Weil Gewalt in Spitälern und Notaufnahmen – auch auf nationaler Ebene – zunimmt, hat die Quästur in Südtirol reagiert. Nach Gewaltvorfällen in Bozen und Meran gibt es nun Polizeiposten in den Gesundheitseinrichtungen. Die Anwesenheit uniformierter Beamte soll die Sicherheit erhöhen und Gewalteskapaden von eingelieferten Patienten vereiteln. Wie die Quästur in einer Aussendung mitteilte, soll damit das Personal der Krankenhäuser ihre Arbeit ungestört ausüben können.

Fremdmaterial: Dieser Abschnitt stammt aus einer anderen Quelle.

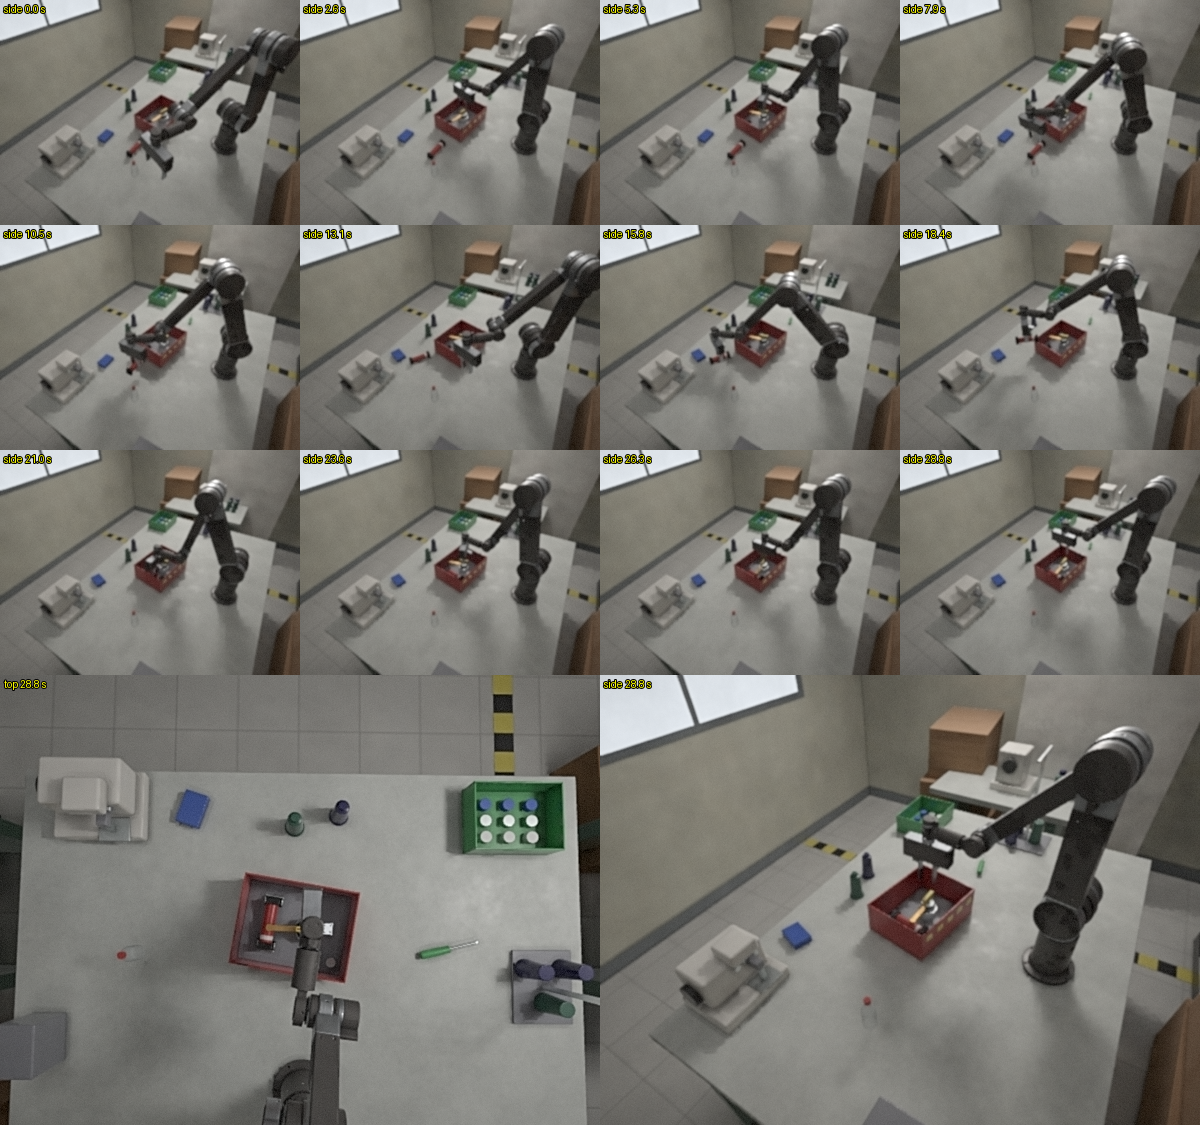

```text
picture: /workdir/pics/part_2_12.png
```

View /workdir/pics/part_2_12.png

Die Palette der gewaltsamen Übergriffe ist breit und reicht von verbalen Beschimpfungen und Bedrohungen bis hin zu physischen Schlägen. In den vergangenen zwei Jahren wurden im Krankenhaus in Bozen laut Alto Adige drei Fälle von Belästigungen registriert. In 25 Fällen wurden Angestellte bedroht. In fünf Fällen ist Personal geschlagen worden. Zudem kam es zu sieben Fällen von regelrechter Körperverletzung. Mehr als die Hälfte der 40 Übergriffe hat sich in der Notaufnahme abgespielt.

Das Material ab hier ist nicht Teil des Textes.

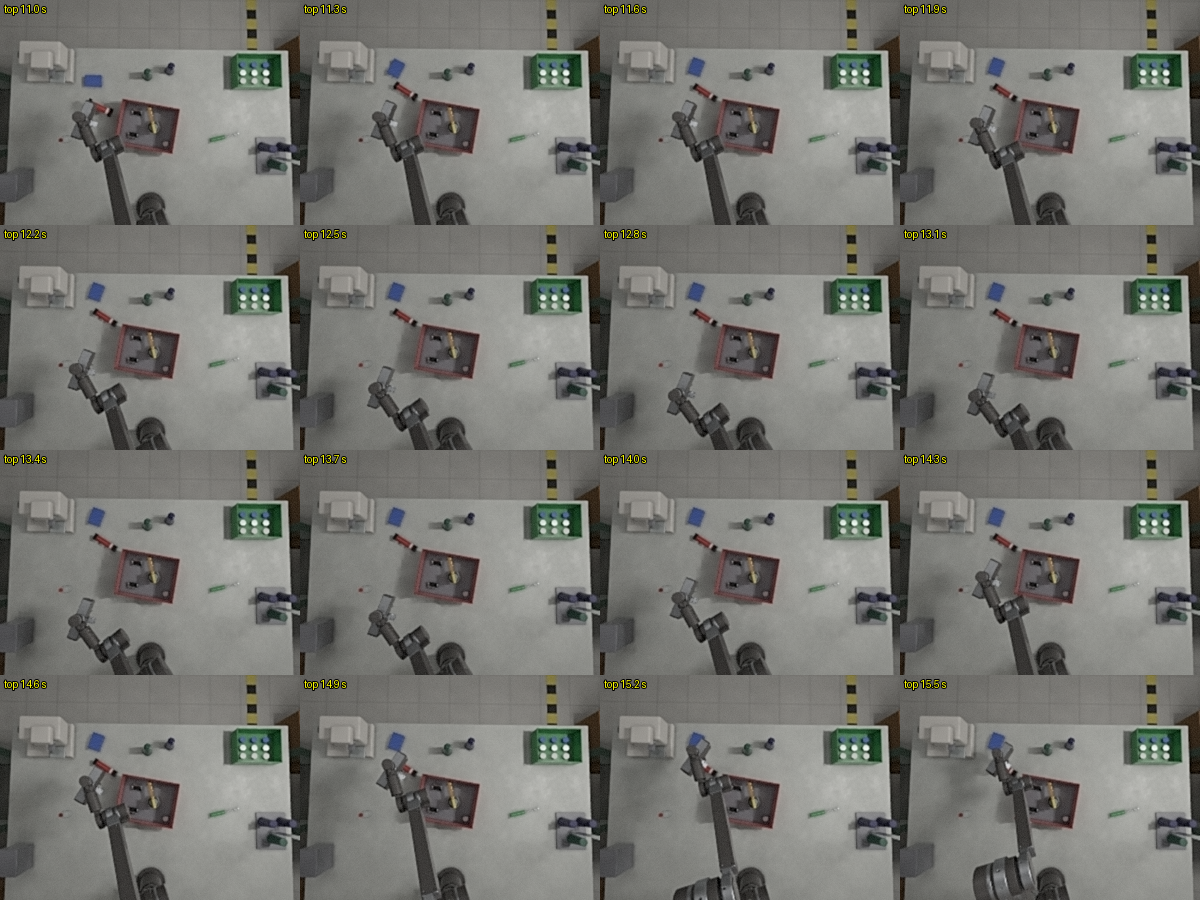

Um das Personal zu schützen, hat der Sanitätsbetrieb den sogenannten „roten Knopf“ aktiviert – eine direkte Verbindung zu den Ordnungskräften, sollte es zu kritischen Vorfällen kommen. In Zusammenarbeit mit der Polizei wurden Schulungen organisiert, wie Wachpersonal und Portiere mit Konflikten besser umgehen können. Außerdem wurden die Zugangsbereiche optimiert, während der Ausbau und die Modernisierung der Videoüberwachung noch in Planung sind.

Wie Verena Perwanger, Primarin des psychiatrischen Diensts in Meran gegenüber Südtirol News erklärt, investiert der Sanitätsbetrieb zudem sehr viel in Deeskalationsschulungen für das gesamte Personal. „Wir haben betriebsweit 20 Trainer, die Fortbildungen anbieten“, erklärt Perwanger. Neben dem angemessenen Verhalten, um aggressive Patienten und Besucher zu beruhigen, werden unter anderem auch Techniken zum Selbstschutz vermittelt, sowie das Wissen, wie man Räume sicherer macht – etwa, indem keine gefährlichen Gegenstände herumliegen.

Die Gewerkschaft Nursing Up schlägt außerdem vor, auch die menschlichen Ressourcen aufzustocken. „Man kann nicht damit fortfahren, unterbesetzt zu arbeiten. Es braucht genügend Sanitäter, um den Bedürfnissen der Nutzer entgegen zu kommen“, betont die Gewerkschaft. Ein Teil der Konflikte sei auf die langen Wartezeiten zurückzuführen.

Zudem schlägt die Gewerkschaft Sensibilisierungsprojekte für Patienten und Besucher im Krankenhaus vor. Außerdem sollte sich zufolge der Sanitätsbetrieb den Gewerkschaftsvertretern zufolge als Nebenkläger bei Strafverfahren wegen Gewalt gegen Mitarbeiter einlassen. Eine andere Möglichkeit wäre es – immer laut Gewerkschaft –, im Fall eines Strafverfahrens wegen Gewalt die Gerichtskosten zugunsten des Mitarbeiters zu übernehmen. In Zusammenhang mit ausländischen Patienten schlägt die Gewerkschaft außerdem den Einsatz von Kulturmediatoren vor.